Security cameras, about 160 of them, are trained on students from above, and in the back of a small first-floor room nearby, a camera technician watches with a careful eye in real time.

But none of this is weird to the 18-year-old William Penn Senior High School student. It’s so part of her regular school life that each time she hears one particular officer walking down a hallway, she shouts out: “Britney!”

And Britney Brooks calls back: “Beauty!”

That, after all, is what everyone calls Brown.

“It’s not like they’re really cops to us. They’re not cops to us,” Brown said. “They care about us.”

Talk to most at York City School District and this is exactly what administrators hope their officers are doing.

A district-wide school force with 15 officers, with at least one in all the schools, is less keen on making arrests and more designed to build rapport with students to prevent something bad from transpiring. They’re designed to contain a threat like a school shooter but they wear many other hats: surrogate mom and lunch lady, as Brooks put it.

While a school police force is mostly unheard of across York County districts, it’s not uncommon across the state and country, some say. The Pennsylvania Department of Education said it does not track the number of schools who have police forces.

And with conversations more and more turning toward school security both locally and nationally, taking steps like implementing metal detectors and hiring a school police force might be options districts are considering. 

Last month’s school shooting that killed 17 people in Parkland, Florida, sparked debate about tougher gun laws with conversation also turning to additional measures to keep schools safe. 

Just this week, Pennsylvania Auditor General Eugene DePasquale said his office plans to take a deep dive on safety procedures at schools across the state.

In central Pennsylvania, recent threats that shut down Central York schools and cropped up at other districts compounded an already tense time for students and parents.
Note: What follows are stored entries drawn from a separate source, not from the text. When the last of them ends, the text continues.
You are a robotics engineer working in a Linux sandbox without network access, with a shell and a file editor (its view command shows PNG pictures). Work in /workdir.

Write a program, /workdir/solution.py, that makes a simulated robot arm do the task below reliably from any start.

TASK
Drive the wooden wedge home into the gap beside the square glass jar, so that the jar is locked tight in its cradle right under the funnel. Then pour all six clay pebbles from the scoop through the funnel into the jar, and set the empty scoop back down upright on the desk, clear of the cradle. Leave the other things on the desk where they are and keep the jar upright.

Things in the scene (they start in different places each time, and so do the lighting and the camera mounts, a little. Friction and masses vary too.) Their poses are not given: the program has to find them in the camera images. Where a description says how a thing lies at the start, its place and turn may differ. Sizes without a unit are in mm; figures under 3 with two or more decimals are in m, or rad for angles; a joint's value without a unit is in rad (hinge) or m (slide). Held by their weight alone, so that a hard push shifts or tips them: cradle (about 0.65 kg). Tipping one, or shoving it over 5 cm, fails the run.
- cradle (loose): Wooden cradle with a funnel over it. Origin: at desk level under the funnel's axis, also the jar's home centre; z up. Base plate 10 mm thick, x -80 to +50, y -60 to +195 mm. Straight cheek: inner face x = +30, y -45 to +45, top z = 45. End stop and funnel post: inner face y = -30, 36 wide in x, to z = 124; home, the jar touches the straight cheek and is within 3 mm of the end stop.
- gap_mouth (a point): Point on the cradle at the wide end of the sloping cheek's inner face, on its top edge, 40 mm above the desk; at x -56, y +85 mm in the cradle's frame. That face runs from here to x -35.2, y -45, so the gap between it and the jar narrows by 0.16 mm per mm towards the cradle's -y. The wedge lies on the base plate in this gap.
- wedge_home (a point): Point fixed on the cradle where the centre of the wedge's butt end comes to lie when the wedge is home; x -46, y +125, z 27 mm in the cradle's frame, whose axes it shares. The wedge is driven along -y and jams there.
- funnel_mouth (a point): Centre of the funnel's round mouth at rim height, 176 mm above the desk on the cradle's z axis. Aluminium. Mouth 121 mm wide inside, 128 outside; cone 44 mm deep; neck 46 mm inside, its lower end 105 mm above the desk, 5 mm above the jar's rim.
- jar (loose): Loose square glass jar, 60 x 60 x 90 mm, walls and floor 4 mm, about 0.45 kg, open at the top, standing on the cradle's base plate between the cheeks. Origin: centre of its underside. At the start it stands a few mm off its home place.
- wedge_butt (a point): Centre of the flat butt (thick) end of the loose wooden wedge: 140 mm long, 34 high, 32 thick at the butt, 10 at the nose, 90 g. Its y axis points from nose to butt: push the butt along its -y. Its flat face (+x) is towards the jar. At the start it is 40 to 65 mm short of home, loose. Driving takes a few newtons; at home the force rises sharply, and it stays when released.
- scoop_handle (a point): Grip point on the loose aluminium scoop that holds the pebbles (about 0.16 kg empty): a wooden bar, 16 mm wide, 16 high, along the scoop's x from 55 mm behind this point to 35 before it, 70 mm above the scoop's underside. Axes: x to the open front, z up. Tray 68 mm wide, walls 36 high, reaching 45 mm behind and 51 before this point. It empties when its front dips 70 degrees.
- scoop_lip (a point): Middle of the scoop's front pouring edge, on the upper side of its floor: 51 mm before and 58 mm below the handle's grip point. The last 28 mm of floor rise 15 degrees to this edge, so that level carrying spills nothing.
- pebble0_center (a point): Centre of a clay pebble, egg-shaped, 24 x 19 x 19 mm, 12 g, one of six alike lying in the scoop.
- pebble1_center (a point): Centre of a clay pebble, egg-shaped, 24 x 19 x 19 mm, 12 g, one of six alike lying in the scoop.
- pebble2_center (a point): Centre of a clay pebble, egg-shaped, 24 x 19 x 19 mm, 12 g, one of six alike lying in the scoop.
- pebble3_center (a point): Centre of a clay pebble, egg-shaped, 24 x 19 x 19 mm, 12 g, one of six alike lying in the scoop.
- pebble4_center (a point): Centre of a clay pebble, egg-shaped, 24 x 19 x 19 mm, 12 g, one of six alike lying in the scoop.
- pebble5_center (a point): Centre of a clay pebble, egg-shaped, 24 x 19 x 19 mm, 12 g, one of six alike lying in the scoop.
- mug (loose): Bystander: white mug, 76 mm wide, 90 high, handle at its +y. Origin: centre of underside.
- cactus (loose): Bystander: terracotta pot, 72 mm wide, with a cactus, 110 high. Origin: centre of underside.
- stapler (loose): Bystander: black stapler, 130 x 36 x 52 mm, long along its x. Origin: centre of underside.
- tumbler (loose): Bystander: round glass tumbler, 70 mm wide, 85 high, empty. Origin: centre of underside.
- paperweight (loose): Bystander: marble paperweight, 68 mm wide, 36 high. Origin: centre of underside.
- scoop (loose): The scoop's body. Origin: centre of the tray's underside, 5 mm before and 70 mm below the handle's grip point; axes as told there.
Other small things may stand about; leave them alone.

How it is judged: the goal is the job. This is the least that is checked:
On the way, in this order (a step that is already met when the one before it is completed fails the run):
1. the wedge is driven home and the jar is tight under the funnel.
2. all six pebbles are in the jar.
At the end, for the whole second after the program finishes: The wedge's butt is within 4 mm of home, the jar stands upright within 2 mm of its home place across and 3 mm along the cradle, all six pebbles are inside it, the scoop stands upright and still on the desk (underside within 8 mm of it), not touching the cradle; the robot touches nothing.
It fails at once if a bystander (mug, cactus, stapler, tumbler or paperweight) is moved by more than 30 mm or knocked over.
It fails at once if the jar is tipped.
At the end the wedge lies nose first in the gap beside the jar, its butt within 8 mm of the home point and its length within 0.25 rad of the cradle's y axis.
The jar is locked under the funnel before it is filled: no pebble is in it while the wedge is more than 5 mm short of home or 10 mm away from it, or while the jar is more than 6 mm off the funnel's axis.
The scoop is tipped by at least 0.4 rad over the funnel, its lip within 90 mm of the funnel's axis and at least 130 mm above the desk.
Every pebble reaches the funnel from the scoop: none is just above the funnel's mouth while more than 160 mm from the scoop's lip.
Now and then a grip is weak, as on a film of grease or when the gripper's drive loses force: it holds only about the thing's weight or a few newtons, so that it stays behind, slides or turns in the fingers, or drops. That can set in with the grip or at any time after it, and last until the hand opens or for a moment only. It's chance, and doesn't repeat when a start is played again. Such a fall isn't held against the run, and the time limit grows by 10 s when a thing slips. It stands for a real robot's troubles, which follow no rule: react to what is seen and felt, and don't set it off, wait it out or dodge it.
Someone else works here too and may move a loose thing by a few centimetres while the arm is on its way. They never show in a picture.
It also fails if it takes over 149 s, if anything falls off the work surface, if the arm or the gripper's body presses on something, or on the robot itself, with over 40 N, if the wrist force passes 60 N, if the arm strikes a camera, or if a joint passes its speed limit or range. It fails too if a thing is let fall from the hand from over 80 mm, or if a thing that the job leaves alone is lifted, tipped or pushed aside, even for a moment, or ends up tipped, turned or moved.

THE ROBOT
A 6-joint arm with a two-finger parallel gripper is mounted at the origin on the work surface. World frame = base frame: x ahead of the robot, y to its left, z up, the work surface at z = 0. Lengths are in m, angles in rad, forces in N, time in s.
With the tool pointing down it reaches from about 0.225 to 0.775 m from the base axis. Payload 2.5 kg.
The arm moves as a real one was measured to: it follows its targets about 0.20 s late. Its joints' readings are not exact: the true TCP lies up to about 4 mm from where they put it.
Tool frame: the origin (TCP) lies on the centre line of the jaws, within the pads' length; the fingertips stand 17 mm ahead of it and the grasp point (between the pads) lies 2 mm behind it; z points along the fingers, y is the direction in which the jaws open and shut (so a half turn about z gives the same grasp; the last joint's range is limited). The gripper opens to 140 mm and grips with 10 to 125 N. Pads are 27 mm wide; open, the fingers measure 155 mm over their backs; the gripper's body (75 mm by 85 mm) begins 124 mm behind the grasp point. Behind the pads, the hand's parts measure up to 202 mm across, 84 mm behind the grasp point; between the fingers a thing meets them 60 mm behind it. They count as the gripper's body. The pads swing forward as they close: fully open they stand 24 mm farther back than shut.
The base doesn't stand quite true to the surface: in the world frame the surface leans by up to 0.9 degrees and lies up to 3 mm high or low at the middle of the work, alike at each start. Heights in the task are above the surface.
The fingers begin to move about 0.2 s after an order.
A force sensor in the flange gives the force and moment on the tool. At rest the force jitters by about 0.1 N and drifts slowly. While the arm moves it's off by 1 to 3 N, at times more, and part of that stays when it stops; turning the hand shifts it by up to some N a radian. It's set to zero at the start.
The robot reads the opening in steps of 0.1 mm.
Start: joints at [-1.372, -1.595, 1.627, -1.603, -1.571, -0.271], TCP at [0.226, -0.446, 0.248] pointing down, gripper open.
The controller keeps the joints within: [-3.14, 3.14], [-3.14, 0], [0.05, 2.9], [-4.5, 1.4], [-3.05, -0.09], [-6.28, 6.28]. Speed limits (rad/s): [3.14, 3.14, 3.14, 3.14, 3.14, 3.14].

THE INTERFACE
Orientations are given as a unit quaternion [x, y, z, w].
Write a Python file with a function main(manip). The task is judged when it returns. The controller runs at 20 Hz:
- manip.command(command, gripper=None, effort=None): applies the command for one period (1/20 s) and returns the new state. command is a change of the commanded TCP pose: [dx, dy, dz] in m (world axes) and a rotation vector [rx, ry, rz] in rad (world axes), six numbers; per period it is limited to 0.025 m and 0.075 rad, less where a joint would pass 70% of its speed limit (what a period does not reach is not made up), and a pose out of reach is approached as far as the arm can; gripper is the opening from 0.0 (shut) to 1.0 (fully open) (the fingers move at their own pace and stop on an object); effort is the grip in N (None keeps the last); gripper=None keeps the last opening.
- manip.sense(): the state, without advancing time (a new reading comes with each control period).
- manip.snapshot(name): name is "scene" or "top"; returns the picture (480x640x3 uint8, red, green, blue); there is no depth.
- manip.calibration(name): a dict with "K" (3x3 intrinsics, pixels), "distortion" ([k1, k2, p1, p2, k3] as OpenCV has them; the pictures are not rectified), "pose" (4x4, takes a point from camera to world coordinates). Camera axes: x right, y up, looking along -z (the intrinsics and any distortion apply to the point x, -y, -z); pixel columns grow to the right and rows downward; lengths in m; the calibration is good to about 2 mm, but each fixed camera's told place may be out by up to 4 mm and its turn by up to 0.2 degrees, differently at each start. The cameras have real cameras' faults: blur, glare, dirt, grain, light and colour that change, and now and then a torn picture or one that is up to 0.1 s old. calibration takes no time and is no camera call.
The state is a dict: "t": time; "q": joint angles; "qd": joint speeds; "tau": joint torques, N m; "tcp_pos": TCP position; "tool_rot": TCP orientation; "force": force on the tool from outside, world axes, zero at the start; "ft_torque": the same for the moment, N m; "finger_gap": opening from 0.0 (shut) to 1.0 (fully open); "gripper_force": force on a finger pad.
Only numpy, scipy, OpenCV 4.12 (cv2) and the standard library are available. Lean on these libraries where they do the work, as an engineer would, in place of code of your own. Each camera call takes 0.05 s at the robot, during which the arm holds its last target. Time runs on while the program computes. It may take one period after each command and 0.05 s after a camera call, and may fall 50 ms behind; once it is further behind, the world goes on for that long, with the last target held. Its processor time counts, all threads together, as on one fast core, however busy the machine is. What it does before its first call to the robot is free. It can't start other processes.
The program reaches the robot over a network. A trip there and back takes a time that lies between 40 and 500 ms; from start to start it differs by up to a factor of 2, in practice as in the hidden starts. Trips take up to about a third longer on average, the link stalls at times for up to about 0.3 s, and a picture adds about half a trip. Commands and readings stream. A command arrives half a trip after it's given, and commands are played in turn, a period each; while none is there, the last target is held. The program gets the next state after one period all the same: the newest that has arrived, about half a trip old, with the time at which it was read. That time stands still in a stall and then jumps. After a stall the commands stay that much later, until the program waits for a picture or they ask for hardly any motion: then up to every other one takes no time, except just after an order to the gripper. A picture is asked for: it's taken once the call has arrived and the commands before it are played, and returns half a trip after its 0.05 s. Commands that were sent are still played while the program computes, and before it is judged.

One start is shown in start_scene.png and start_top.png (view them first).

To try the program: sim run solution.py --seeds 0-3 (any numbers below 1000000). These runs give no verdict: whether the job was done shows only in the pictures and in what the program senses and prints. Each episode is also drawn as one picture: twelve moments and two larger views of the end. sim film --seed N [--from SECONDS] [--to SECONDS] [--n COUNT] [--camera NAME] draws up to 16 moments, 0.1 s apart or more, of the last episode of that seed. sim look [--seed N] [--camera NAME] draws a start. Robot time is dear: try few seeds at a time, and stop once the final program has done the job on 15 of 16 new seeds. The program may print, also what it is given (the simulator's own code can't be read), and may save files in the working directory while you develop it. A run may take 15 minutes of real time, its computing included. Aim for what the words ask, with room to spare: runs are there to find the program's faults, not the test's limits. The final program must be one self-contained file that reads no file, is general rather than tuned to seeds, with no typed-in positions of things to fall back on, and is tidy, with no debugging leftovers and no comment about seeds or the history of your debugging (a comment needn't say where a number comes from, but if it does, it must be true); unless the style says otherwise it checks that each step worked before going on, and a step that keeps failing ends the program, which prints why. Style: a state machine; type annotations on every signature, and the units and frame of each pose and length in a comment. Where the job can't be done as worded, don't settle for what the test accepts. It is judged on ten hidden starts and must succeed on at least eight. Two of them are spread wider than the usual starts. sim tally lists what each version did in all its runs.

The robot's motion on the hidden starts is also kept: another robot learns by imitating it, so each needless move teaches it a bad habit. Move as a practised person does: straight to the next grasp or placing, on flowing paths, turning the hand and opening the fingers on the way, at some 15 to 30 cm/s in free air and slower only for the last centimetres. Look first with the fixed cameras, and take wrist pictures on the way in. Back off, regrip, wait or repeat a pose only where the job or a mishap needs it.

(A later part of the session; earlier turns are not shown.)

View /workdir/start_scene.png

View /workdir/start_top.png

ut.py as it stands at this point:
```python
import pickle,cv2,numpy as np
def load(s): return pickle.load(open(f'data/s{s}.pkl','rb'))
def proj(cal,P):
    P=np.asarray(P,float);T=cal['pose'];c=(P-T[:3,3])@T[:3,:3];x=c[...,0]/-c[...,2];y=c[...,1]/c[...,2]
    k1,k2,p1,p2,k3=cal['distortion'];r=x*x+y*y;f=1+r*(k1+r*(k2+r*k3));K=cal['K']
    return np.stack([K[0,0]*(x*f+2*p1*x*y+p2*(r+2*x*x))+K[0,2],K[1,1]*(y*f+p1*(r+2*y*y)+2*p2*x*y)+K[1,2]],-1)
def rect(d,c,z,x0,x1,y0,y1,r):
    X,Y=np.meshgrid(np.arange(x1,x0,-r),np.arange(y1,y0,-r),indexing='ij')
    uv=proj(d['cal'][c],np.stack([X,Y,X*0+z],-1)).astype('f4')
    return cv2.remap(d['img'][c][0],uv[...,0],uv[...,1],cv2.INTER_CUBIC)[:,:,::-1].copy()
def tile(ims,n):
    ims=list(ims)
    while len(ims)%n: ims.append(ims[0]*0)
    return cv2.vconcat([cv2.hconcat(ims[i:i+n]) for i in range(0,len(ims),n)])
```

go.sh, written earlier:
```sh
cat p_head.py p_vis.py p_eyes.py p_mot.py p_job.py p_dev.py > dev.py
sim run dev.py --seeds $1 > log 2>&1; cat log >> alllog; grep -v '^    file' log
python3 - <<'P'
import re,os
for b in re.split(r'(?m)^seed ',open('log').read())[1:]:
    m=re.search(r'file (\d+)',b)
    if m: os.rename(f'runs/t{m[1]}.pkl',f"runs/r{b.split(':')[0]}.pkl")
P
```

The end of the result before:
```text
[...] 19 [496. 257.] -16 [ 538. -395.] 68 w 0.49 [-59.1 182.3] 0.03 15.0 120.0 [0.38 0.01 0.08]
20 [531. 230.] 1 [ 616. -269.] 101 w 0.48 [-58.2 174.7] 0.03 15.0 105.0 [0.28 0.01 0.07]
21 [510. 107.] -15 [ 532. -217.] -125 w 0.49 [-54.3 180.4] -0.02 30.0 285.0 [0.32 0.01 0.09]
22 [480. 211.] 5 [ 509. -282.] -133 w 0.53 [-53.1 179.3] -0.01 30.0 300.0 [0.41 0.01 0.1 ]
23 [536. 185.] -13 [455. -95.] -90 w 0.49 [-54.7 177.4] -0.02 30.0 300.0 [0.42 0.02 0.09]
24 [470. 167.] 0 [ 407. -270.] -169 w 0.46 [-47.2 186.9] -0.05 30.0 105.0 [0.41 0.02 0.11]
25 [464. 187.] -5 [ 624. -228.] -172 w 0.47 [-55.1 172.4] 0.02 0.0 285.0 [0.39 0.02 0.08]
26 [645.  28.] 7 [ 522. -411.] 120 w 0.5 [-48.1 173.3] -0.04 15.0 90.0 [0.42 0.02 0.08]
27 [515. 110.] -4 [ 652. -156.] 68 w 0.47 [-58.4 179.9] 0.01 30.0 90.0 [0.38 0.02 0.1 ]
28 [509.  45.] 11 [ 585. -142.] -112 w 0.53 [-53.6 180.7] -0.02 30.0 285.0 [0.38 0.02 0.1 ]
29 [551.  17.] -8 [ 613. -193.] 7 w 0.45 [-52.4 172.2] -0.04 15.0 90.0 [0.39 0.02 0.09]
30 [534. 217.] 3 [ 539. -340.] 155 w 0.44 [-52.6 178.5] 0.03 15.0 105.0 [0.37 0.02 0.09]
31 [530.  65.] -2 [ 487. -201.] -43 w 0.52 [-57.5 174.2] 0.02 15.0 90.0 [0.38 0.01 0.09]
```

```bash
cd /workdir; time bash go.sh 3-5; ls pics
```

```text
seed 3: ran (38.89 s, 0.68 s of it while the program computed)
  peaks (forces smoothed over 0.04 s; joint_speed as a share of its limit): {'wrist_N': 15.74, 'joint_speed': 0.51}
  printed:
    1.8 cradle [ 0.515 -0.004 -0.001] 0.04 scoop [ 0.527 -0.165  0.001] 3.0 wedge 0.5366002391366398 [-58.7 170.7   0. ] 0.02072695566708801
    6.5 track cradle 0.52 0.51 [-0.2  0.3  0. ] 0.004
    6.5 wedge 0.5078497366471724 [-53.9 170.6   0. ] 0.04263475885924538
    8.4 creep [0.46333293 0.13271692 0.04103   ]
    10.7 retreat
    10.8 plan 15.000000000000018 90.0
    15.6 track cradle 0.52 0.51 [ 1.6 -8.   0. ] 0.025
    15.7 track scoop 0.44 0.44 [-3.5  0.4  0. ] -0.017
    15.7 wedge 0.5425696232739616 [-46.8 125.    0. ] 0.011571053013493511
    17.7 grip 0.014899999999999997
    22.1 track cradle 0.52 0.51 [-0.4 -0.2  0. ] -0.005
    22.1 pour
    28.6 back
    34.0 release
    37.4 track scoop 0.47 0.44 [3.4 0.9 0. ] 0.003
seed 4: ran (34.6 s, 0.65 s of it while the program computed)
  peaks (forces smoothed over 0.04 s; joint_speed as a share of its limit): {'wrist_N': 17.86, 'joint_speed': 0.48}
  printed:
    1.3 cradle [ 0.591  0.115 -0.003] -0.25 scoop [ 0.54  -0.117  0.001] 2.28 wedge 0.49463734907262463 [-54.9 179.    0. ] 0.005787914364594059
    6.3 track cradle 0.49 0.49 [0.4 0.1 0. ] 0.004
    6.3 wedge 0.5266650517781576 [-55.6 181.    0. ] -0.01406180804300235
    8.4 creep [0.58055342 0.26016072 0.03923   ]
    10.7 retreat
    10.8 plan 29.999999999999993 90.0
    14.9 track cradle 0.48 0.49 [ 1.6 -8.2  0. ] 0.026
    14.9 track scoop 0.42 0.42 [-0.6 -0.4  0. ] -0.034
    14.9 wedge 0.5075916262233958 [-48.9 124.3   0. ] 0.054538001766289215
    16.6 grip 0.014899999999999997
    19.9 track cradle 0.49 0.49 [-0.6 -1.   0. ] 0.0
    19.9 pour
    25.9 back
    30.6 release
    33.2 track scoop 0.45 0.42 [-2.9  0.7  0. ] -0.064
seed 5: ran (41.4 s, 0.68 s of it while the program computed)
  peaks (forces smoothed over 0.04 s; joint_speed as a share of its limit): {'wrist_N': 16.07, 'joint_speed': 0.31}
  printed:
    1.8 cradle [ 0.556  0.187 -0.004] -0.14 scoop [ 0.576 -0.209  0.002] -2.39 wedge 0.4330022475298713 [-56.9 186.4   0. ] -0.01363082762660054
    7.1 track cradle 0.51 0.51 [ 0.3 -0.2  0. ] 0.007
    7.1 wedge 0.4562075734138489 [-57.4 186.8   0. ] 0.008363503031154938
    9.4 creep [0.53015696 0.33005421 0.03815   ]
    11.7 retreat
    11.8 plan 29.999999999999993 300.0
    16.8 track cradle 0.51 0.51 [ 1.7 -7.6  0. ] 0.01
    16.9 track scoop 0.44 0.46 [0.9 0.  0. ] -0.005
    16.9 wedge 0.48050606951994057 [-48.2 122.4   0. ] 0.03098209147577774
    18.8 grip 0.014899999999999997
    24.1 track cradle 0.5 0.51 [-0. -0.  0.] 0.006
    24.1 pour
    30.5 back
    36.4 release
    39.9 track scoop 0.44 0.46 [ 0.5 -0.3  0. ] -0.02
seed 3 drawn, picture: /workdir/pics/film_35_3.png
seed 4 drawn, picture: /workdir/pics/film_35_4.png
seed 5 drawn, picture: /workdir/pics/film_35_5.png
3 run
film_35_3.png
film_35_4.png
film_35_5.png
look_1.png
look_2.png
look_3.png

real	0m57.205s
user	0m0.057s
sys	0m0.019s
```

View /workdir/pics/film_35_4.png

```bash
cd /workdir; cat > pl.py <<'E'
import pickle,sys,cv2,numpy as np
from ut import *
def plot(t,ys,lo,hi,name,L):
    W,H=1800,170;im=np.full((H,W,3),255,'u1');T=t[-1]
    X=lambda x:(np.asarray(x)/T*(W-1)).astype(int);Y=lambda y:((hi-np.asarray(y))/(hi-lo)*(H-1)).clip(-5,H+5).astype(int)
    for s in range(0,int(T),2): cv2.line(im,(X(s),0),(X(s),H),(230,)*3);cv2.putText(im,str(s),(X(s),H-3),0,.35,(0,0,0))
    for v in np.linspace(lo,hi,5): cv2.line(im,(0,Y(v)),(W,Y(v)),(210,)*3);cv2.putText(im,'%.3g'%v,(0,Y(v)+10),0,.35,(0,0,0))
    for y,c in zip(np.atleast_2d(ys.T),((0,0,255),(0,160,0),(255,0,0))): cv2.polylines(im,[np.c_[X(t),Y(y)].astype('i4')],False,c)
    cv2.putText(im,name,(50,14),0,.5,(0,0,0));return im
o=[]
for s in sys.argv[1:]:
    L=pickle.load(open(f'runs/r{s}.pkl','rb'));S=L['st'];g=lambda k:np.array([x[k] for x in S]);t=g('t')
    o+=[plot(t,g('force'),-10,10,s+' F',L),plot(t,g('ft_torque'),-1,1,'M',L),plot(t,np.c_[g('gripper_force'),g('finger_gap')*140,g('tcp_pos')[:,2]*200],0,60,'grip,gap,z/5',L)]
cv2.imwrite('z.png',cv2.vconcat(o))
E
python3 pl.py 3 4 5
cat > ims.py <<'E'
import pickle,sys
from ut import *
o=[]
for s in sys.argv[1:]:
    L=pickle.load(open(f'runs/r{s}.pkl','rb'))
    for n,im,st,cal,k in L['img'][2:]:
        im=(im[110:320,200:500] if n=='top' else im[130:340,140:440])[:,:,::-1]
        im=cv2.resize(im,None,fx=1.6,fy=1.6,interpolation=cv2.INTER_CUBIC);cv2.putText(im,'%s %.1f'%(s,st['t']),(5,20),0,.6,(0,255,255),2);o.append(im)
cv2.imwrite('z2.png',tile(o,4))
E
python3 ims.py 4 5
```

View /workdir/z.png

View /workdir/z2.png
“The Parkland shooting raised everybody’s sensitivity level,” said Michael Muldrow, the chief of York City’s school police department. “The Central threats made it over the top. It brought it even more home for local parents. Everybody was nervous.”

york-city-school-police-1.jpg

York City School District police officer Britney Brooks walks one of her rounds Thursday, March 28, 2018, at William Penn Senior High School in York. Chris Dunn, York Daily

Muldrow said that as a result of the Central York threats, he decided to screen students with metal detectors at the district’s K-8 schools and do bag searches. That’s not normal protocol. High school students deal with the screenings every day, but lower school students only have checks on random days.

“We did it for our parents,” Muldrow said. “They were calling in…’Hey, how do we know something bad like that can’t happen here?’”

Muldrow thinks other districts need to first have a conversation about employing a school resource officer who would have a firearm in school. Some York County schools already do that.

But if schools aren’t going to be comfortable with that, the next conversation needs to be about screenings, metal detectors and putting audible alarms on exterior doors, Muldrow said.

The school police chief said he’s fielded calls and emails from other districts in York County and beyond, in Pennsylvania. He wants to know from them: “What is your community and staff comfortable with?”

‘Pens, whistles, and good intentions’

The city district spends over $1 million on school security, according to Muldrow, out of a total budget of roughly $137.7 million.

School police officers are equipped with enough to meet a threat inside the school and hold it at bay. They carry Tasers and pepper spray. They also wear body cameras.

Soon, they will also carry non-lethal pepper ball pistols that can work to contain a threat like a school shooter from 150 feet away instead of 15 feet.

The Taser and pepper ball weapon are not used to break up student fights or deal with parents acting disorderly at a game, Muldrow said. The chief described them as “be all to end all” weapons, used to stop an active shooter or knife-wielding person.

That wasn’t always the case. 

In 2009, the district formed a safety team that Muldrow said understood that “York can be a tough community, like any city.”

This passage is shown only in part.